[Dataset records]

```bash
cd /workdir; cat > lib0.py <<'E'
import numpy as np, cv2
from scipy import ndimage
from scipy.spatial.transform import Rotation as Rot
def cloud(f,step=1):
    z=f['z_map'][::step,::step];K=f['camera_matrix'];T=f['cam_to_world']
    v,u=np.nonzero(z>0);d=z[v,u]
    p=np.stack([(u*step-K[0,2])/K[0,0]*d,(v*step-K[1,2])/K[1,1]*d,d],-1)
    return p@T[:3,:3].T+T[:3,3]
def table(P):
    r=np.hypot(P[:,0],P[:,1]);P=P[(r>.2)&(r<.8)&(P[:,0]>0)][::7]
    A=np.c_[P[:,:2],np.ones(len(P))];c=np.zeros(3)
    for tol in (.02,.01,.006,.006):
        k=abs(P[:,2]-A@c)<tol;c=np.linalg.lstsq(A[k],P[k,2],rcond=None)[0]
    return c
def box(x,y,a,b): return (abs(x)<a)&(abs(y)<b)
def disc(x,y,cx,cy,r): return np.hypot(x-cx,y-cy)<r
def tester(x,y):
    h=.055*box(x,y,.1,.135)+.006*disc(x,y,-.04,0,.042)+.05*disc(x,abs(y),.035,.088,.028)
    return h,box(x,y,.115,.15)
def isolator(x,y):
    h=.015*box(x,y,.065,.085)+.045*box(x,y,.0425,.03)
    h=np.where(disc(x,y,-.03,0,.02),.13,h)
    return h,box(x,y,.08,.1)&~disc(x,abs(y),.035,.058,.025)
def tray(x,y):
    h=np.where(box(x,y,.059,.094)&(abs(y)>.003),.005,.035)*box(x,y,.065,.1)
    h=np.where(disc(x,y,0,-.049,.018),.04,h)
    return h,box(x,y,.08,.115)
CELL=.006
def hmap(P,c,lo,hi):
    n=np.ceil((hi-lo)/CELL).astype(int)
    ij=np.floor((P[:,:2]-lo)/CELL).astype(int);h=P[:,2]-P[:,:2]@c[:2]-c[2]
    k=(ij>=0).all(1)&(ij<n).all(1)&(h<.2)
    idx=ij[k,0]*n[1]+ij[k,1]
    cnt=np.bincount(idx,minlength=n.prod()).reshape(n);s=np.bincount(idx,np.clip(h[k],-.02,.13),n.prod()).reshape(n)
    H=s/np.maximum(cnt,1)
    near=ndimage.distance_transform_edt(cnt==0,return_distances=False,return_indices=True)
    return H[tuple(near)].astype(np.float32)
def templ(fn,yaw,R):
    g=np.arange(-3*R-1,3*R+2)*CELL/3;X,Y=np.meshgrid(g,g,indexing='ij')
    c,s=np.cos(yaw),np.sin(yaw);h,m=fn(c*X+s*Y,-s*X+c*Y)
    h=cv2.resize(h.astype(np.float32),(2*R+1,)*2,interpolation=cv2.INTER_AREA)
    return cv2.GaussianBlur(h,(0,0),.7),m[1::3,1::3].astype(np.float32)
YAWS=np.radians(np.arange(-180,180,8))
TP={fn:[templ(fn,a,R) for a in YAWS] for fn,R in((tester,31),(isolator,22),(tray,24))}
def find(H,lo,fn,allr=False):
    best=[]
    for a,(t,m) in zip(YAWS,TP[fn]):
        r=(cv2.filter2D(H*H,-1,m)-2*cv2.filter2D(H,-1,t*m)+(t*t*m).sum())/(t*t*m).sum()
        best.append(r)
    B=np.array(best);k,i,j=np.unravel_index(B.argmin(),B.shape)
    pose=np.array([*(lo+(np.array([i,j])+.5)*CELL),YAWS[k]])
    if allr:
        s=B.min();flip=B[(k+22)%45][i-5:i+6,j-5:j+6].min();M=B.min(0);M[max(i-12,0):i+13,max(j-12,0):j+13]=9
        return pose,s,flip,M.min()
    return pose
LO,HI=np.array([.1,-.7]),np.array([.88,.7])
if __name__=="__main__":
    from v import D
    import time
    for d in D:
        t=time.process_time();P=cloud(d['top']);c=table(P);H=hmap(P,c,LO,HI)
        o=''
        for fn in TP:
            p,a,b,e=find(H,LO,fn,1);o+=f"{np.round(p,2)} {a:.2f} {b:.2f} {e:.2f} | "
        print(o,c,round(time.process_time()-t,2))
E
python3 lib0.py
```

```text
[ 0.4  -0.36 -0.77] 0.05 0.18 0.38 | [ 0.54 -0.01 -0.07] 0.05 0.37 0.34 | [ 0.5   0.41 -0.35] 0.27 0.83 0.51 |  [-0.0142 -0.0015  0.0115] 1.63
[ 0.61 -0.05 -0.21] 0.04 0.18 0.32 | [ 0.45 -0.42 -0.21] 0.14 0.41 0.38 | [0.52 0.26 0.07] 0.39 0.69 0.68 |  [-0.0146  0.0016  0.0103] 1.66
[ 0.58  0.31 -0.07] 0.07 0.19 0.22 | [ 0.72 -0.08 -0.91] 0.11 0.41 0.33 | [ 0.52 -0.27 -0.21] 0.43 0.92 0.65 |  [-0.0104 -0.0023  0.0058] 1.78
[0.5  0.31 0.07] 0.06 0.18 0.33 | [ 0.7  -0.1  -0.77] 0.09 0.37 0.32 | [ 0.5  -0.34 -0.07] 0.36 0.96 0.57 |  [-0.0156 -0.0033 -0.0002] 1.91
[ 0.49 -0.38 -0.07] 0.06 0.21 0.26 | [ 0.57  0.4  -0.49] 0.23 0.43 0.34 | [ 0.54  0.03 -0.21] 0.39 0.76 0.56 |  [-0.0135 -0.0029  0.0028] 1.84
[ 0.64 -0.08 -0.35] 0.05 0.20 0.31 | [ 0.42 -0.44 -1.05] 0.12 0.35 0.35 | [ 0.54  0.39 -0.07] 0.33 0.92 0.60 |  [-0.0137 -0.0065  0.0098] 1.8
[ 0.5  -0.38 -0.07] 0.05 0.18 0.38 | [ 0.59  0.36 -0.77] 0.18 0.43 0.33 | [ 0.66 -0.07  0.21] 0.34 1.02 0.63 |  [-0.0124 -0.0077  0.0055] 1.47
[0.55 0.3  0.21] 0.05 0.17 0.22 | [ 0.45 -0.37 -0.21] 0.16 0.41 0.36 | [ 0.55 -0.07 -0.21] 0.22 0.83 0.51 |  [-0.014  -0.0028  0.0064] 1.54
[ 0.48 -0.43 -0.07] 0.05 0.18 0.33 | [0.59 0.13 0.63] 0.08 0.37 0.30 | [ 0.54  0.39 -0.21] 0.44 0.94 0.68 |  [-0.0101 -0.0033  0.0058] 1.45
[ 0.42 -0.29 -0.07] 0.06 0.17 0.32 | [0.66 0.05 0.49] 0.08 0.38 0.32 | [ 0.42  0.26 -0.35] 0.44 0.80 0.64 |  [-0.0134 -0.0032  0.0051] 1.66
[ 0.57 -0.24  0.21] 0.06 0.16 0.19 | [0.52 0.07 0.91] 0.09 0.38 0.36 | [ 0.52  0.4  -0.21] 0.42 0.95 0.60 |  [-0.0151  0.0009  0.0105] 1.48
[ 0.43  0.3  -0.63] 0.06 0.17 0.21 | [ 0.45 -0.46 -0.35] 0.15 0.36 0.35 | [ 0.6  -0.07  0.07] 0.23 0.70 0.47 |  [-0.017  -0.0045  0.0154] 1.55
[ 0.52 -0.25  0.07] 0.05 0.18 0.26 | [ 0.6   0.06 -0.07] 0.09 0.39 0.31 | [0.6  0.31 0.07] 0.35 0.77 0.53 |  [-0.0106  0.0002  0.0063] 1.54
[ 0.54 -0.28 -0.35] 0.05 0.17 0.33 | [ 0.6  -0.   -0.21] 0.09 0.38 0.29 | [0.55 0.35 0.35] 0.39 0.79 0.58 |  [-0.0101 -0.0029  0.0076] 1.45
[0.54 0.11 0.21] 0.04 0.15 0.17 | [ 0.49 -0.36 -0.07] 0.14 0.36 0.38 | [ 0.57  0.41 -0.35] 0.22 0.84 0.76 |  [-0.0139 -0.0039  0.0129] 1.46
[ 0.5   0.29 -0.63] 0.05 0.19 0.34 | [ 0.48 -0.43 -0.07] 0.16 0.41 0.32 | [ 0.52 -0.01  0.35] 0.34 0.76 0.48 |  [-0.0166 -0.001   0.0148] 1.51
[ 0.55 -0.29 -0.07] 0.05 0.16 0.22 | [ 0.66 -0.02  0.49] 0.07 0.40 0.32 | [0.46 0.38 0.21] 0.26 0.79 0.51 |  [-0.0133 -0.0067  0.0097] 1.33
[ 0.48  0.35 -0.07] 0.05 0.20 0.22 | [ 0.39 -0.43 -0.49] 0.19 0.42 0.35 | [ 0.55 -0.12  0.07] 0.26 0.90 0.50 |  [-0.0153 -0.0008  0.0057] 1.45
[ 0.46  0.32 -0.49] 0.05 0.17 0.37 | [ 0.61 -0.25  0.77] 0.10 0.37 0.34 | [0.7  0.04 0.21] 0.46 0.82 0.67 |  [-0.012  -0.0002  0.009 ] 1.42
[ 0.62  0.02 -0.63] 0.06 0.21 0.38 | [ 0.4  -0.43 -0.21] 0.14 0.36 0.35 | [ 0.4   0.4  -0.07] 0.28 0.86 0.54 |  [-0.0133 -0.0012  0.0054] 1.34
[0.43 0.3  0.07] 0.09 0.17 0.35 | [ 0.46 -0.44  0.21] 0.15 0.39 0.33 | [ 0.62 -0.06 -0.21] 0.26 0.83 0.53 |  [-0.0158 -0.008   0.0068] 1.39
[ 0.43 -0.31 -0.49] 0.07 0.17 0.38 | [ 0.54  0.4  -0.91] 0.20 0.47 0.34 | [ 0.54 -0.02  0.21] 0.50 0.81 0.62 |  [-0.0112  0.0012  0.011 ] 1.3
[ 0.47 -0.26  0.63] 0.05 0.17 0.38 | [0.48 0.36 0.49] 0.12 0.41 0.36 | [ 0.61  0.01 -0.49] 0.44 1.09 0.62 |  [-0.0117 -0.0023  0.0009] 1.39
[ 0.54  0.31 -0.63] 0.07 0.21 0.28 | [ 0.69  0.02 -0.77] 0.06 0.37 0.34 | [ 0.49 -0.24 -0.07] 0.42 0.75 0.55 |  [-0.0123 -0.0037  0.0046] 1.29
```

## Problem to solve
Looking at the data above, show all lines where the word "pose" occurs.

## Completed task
    pose=np.array([*(lo+(np.array([i,j])+.5)*CELL),YAWS[k]])
        return pose,s,flip,M.min()
    return pose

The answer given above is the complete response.